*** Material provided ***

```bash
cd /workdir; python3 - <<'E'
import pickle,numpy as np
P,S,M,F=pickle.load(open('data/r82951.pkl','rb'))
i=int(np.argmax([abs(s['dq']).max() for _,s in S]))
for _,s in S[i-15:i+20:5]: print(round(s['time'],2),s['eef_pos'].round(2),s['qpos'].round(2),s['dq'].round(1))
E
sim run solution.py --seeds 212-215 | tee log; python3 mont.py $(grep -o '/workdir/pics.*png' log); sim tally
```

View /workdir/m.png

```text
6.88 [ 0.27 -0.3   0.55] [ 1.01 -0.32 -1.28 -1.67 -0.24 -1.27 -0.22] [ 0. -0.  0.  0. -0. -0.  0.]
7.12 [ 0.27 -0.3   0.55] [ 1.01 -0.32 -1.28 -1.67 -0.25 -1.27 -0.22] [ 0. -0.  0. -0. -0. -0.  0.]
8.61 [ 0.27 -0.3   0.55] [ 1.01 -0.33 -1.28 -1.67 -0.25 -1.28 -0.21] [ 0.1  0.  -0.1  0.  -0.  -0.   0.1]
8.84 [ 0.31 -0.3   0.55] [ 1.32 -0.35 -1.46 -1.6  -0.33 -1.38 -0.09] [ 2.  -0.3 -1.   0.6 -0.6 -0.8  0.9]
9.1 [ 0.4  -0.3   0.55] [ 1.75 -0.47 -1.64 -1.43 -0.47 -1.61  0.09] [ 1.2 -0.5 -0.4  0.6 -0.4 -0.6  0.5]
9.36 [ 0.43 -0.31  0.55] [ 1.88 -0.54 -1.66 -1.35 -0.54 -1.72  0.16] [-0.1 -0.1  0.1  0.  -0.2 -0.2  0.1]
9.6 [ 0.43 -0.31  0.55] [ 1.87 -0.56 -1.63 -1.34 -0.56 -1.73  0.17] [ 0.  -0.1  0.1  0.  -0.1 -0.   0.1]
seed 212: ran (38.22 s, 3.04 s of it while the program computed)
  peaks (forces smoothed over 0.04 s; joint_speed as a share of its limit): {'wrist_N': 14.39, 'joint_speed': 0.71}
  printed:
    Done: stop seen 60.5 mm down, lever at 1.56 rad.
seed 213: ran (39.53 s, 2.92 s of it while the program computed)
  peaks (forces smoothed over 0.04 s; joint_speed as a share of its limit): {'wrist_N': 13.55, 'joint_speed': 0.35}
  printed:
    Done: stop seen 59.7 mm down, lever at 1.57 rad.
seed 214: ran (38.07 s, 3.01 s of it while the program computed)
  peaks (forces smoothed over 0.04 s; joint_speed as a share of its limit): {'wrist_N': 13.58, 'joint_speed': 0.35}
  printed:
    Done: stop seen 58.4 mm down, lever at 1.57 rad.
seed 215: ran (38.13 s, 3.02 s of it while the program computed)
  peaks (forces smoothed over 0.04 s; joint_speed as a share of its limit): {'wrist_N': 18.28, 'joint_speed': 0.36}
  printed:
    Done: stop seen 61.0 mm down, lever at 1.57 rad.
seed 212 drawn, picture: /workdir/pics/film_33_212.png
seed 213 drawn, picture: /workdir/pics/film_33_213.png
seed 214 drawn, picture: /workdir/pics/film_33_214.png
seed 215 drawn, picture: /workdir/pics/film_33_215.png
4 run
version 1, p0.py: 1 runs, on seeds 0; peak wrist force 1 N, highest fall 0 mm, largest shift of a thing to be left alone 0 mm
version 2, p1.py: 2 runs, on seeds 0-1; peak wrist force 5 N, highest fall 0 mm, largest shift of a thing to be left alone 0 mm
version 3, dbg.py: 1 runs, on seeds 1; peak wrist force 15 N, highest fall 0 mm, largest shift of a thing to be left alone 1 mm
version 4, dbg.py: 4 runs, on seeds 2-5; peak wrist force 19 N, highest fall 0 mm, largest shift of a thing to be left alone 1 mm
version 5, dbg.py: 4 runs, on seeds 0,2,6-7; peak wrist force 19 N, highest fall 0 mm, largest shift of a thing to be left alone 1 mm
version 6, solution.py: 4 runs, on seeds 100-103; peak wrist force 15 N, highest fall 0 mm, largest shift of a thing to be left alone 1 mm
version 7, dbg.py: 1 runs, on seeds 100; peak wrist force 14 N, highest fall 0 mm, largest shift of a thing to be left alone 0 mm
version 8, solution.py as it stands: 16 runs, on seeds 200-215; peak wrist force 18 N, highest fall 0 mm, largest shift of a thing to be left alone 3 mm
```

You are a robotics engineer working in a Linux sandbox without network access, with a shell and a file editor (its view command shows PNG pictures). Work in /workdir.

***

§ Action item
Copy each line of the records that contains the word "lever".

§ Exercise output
    Done: stop seen 60.5 mm down, lever at 1.56 rad.
    Done: stop seen 59.7 mm down, lever at 1.57 rad.
    Done: stop seen 58.4 mm down, lever at 1.57 rad.
    Done: stop seen 61.0 mm down, lever at 1.57 rad.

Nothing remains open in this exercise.